Complete step-by-step solution:
We have been given that the vertices of $\Delta ABC$ are $A\left( 1,2,3 \right),B\left( 2,-1,4 \right)$ and $C\left( 4,5,-1 \right)$.
We have to find the area of the triangle.
Let us first draw a diagram of $\Delta ABC$ with vertices $A\left( 1,2,3 \right),B\left( 2,-1,4 \right)$ and $C\left( 4,5,-1 \right)$.

In $\Delta ABC$ let \[\overset{\to }{\mathop{AB}}\,\] and \[\overset{\to }{\mathop{AC}}\,\] represents the side vectors, so the area of triangle $\Delta ABC$ will be \[\dfrac{1}{2}\times \left| \overset{\to }{\mathop{AB}}\,\times \overset{\to }{\mathop{AC}}\, \right|\]

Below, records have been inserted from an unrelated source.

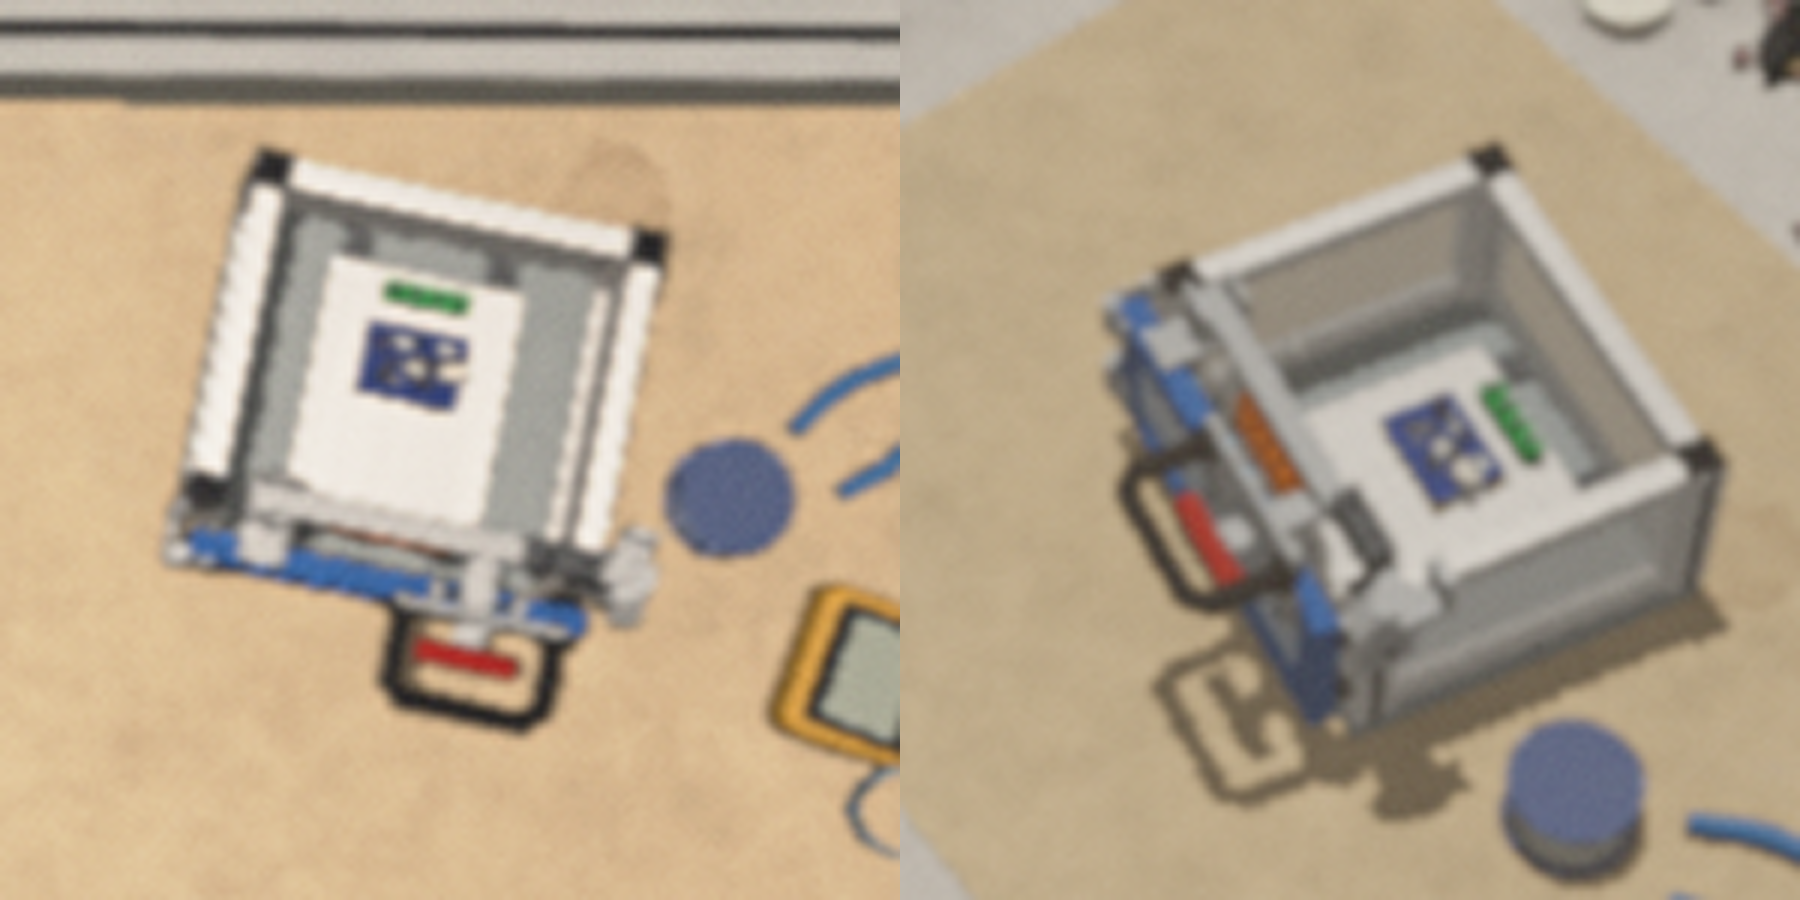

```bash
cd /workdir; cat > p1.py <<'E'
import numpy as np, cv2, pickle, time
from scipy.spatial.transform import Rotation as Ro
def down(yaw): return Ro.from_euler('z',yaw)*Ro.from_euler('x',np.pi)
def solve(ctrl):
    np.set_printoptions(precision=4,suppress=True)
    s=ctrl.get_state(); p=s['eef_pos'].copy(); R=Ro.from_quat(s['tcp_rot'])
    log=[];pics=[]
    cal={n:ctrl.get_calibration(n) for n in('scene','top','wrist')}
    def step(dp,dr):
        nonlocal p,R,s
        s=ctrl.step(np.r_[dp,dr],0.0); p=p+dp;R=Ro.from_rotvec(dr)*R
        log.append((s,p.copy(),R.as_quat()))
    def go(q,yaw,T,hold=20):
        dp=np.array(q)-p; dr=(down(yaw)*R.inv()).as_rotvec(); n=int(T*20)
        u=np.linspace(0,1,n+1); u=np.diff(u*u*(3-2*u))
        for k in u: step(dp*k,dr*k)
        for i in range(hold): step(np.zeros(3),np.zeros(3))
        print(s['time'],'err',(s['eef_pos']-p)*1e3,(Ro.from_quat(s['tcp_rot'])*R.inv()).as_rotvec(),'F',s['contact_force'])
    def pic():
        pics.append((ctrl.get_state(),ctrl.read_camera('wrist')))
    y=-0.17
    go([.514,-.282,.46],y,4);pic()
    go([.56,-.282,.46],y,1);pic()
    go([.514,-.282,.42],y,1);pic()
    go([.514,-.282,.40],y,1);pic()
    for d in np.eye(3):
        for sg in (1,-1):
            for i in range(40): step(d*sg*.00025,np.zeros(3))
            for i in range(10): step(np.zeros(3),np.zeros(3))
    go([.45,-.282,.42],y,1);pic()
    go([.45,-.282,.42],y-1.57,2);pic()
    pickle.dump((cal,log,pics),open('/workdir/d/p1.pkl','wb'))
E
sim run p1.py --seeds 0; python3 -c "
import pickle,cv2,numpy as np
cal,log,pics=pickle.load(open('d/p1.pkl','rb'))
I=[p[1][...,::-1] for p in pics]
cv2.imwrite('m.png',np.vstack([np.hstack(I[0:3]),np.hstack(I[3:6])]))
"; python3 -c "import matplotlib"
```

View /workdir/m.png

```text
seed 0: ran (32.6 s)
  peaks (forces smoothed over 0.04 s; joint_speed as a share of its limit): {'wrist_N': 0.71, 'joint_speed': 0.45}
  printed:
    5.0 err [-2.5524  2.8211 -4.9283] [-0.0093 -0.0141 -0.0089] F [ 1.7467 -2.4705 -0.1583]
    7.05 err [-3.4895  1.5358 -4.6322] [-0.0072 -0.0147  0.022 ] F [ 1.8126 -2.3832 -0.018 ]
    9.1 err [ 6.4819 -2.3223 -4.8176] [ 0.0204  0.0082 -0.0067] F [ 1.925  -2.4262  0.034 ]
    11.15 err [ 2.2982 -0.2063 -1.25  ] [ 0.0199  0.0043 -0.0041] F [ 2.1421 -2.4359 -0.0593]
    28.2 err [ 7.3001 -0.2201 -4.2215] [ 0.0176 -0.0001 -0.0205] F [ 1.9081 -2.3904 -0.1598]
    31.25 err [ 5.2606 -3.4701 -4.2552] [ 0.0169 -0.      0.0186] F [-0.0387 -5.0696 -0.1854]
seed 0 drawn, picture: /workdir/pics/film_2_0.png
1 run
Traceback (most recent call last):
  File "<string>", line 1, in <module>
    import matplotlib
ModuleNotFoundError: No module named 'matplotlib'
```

Now, first we have to calculate the length of \[\overset{\to }{\mathop{AB}}\,\] and \[\overset{\to }{\mathop{AC}}\,\].
Now, we have $A\left( 1,2,3 \right),B\left( 2,-1,4 \right)$, so the length of \[\overset{\to }{\mathop{AB}}\,=B-A\]
Thus, we have
 \[\begin{align}
  & \overset{\to }{\mathop{AB}}\,=\left( 2-1 \right)\overset{\wedge }{\mathop{i}}\,+\left( -1-2 \right)\overset{\wedge }{\mathop{j}}\,+\left( 4-3 \right)\overset{\wedge }{\mathop{k}}\, \\
 & \overset{\to }{\mathop{AB}}\,=\overset{\wedge }{\mathop{i}}\,-3\overset{\wedge }{\mathop{j}}\,+\overset{\wedge }{\mathop{k}}\, \\
\end{align}\]
Now, we have \[A\left( 1,2,3 \right)\] and $C\left( 4,5,-1 \right)$, so the length of \[\overset{\to }{\mathop{AC}}\,=C-A\]
Thus, we have
 \[\begin{align}
  & \overset{\to }{\mathop{AC}}\,=\left( 4-1 \right)\overset{\wedge }{\mathop{i}}\,+\left( 5-2 \right)\overset{\wedge }{\mathop{j}}\,+\left( -1-3 \right)\overset{\wedge }{\mathop{k}}\, \\
 & \overset{\to }{\mathop{AC}}\,=\overset{\wedge }{\mathop{3i}}\,+3\overset{\wedge }{\mathop{j}}\,-4\overset{\wedge }{\mathop{k}}\, \\
\end{align}\]
Now, we have to find the cross product of \[\left| \overset{\to }{\mathop{AB}}\,\times \overset{\to }{\mathop{AC}}\, \right|\]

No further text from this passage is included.